Boosting Electrocatalytic Oxygen Evolution Performance of Ultrathin Co/Ni-MOF Nanosheets via Plasmon-Induced Hot Carriers

ACS Appl Mater Interfaces. 2018 Oct 31;10(43):37095-37102. doi: 10.1021/acsami.8b13472. Epub 2018 Oct 16.

Abstract

Ultrathin metal-organic framework (MOF) nanosheets with large active sites and superior catalytic properties have attracted extensive interests and are promising for oxygen evolution reaction (OER) for water splitting.
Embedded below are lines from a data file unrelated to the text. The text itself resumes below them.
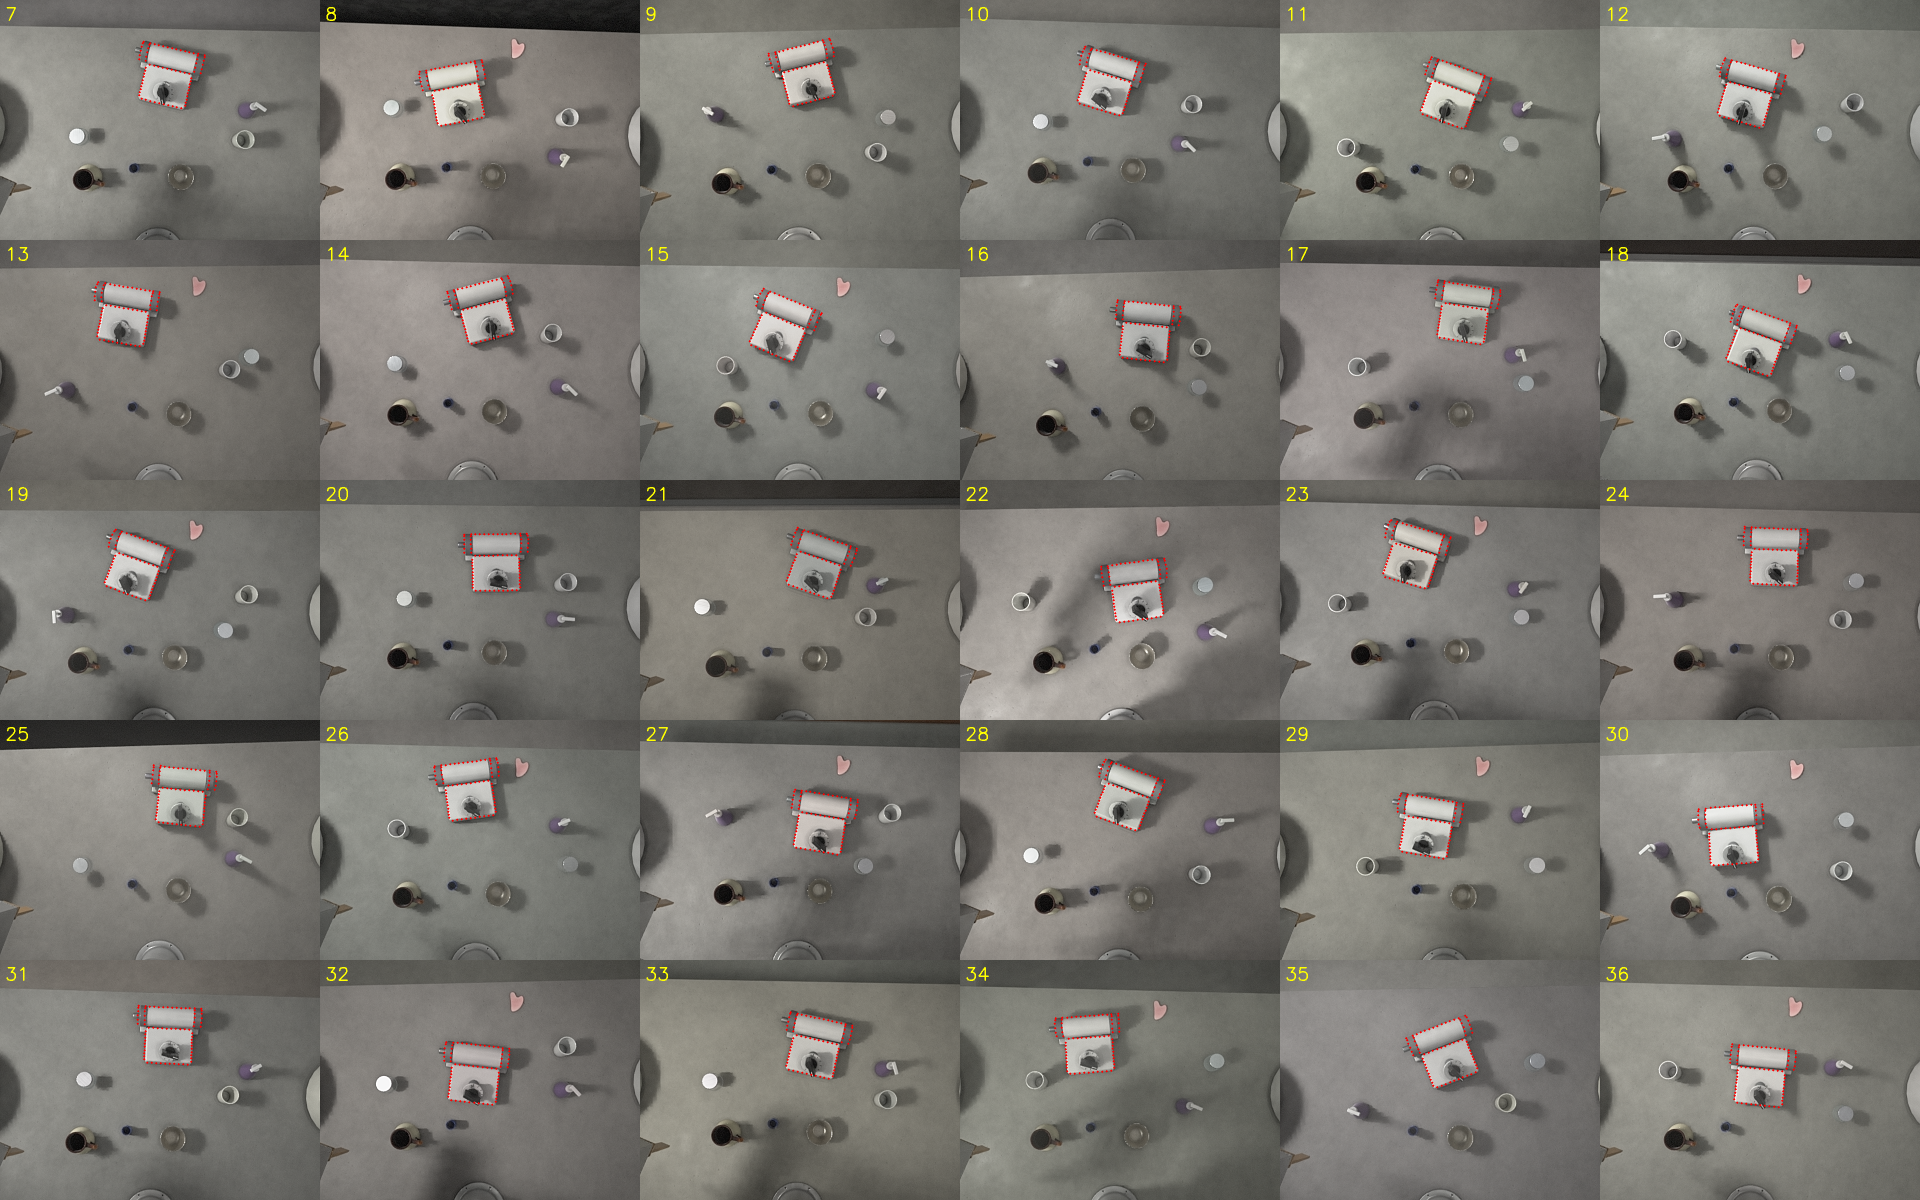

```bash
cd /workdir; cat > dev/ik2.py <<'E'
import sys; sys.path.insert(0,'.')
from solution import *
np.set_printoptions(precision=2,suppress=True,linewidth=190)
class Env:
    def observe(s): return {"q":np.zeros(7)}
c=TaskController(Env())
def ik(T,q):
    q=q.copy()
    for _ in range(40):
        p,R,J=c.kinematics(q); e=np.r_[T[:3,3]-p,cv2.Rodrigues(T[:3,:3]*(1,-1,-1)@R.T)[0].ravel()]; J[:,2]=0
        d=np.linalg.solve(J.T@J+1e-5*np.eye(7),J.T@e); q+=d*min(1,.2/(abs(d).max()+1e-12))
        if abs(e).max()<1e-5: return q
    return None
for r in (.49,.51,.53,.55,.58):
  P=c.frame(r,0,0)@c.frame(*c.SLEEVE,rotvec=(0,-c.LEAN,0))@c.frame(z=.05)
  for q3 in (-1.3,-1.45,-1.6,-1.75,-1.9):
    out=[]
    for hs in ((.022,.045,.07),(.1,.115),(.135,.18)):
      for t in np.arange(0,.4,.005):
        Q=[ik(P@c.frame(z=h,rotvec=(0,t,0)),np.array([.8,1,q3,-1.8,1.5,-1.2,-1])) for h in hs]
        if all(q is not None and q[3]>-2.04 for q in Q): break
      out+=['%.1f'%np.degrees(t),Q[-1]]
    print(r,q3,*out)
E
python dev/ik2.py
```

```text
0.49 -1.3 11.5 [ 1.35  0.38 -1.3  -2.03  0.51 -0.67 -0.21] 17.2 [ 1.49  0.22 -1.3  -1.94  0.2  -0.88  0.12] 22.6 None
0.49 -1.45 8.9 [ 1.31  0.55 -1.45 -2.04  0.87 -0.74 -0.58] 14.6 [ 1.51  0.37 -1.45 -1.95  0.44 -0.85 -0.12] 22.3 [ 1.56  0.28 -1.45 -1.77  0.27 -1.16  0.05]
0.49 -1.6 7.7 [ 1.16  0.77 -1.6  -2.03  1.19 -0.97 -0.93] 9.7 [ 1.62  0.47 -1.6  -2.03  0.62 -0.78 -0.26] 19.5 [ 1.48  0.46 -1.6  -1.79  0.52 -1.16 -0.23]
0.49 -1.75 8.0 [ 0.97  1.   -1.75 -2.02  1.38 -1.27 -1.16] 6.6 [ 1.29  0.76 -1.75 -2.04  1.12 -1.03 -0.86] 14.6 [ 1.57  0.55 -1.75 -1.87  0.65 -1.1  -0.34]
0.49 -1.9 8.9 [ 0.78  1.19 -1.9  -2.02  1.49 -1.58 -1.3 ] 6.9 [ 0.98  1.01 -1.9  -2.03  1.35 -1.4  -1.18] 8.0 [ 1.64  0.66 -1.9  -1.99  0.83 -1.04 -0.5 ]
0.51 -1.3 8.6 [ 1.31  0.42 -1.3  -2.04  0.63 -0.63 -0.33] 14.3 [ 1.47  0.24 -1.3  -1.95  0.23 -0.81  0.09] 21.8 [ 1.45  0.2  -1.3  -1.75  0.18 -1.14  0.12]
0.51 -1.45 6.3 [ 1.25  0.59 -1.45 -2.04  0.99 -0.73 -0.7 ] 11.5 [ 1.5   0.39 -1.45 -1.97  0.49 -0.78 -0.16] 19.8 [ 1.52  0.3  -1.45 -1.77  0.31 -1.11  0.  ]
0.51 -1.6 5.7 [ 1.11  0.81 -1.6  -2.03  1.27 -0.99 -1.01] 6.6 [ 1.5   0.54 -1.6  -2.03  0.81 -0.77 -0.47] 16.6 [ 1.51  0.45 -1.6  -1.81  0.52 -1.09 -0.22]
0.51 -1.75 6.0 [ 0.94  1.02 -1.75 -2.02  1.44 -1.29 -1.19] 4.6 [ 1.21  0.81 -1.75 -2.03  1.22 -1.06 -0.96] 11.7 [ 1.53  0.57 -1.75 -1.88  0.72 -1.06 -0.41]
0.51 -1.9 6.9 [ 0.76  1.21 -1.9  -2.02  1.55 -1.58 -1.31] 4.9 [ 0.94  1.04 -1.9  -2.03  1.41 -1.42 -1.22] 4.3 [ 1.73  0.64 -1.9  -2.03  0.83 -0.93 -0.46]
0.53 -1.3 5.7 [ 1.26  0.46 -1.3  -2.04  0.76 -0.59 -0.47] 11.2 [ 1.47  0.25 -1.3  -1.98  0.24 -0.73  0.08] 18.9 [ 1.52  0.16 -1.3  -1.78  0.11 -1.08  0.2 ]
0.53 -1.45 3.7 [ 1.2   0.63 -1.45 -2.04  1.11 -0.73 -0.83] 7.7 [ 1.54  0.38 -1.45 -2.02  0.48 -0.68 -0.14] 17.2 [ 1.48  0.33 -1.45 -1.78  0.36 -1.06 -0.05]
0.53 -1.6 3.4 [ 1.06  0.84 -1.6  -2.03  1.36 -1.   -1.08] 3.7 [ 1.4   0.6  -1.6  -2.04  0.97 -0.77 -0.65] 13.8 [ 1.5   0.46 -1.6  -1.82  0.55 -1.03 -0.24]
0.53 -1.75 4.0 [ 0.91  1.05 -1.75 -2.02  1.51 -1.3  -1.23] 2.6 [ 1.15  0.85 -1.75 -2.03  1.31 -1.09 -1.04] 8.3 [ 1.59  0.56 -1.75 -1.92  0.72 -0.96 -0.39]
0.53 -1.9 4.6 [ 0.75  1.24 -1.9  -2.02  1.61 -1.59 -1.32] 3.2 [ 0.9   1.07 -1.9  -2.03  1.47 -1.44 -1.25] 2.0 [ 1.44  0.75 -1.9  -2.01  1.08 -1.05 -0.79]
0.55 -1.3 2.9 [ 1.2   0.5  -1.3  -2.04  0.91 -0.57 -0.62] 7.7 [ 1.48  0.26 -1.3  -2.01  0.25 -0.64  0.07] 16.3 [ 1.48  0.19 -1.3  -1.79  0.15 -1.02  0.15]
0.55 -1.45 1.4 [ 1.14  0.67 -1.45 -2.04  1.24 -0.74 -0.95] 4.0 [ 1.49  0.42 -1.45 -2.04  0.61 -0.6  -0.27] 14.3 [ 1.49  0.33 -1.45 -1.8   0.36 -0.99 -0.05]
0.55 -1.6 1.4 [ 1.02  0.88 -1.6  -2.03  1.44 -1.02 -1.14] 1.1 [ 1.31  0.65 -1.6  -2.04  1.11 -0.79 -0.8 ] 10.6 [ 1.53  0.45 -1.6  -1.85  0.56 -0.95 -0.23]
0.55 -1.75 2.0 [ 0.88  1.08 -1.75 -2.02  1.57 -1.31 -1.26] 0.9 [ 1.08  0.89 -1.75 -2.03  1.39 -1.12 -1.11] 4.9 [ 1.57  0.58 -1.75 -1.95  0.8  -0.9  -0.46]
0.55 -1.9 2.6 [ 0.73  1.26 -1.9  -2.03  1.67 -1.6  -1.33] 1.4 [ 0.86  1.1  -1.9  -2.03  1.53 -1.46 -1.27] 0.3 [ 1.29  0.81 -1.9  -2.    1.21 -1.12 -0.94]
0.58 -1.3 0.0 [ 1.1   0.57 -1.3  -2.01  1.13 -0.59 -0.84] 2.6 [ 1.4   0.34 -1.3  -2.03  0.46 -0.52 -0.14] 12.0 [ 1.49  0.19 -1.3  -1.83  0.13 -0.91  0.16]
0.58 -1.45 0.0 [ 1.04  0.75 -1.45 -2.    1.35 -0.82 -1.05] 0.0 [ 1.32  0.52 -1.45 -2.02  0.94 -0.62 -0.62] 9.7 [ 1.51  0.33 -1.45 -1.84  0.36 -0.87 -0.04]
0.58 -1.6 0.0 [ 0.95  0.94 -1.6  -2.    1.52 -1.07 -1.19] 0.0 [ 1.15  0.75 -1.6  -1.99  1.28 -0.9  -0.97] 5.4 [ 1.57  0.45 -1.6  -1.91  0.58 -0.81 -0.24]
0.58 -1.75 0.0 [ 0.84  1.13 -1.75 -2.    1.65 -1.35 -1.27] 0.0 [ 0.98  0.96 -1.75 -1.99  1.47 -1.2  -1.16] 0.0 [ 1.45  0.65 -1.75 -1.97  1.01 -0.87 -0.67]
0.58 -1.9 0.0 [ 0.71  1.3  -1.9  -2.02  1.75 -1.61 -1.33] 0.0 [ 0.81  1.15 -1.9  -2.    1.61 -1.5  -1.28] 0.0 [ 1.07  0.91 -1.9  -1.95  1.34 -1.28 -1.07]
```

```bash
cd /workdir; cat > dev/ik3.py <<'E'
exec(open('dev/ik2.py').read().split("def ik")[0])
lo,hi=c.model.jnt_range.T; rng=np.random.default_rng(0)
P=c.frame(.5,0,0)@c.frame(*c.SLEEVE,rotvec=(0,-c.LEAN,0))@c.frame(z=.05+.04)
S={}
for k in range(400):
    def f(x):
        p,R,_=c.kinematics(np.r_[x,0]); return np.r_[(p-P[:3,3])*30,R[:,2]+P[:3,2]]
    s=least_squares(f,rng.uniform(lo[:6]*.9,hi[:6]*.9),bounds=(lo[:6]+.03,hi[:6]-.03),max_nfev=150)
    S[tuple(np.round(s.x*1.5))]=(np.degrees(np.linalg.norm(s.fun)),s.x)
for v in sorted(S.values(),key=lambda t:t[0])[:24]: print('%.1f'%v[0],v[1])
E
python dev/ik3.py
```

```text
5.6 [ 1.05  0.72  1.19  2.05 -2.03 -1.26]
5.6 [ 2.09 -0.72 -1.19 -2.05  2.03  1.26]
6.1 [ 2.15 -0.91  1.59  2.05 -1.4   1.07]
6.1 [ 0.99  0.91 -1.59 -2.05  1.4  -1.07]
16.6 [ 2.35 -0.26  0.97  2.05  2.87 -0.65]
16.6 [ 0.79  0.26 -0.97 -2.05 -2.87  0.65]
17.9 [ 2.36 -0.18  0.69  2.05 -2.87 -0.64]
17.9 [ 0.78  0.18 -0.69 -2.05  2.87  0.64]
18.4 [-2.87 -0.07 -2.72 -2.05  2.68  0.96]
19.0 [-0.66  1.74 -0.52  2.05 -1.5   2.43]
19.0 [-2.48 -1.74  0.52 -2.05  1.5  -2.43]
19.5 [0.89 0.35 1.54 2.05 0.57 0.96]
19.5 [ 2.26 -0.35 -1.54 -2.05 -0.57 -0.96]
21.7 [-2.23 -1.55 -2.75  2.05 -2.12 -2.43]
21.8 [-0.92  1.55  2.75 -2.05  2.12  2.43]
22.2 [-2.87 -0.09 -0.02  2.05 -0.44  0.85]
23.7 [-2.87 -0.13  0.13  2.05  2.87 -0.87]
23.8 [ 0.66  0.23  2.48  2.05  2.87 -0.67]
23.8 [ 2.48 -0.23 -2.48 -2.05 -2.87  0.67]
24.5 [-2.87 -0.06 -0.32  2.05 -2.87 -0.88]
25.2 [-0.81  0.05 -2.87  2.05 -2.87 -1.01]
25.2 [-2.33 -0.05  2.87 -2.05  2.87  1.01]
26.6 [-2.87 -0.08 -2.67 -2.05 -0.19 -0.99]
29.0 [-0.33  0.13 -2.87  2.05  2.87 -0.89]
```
Herein, we report a novel and highly efficient hetero-nanostructured OER system based on plasmonic Au nanoparticles (NPs) and ultrathin semiconductor-like Co/Ni-MOF nanosheets. The OER performance of the hybrid system can be tuned (by varying the AuNP sizes) and the oxidation current significantly enhanced to ∼10-fold with incorporated AuNPs of ∼20 nm. An onset overpotential (η) of only 0.33 V was achieved under light illumination, which was much lower than the pure Ni/Co-MOF (0.48 V). Further analysis revealed the key role of the plasmonically induced hot holes (via electric- and combined photoexcitation) in boosting the OER performance of the resulting system. The finding and the proposed concept provide a new insight for understanding the plasmon enhancements in catalysis and may open a new avenue to design MOF hetero-nanostructures with high performance for photoelectrocatalysis.

Keywords: OER; Schottky junction; hot hole; surface plasmon; ultrathin metal−organic frameworks.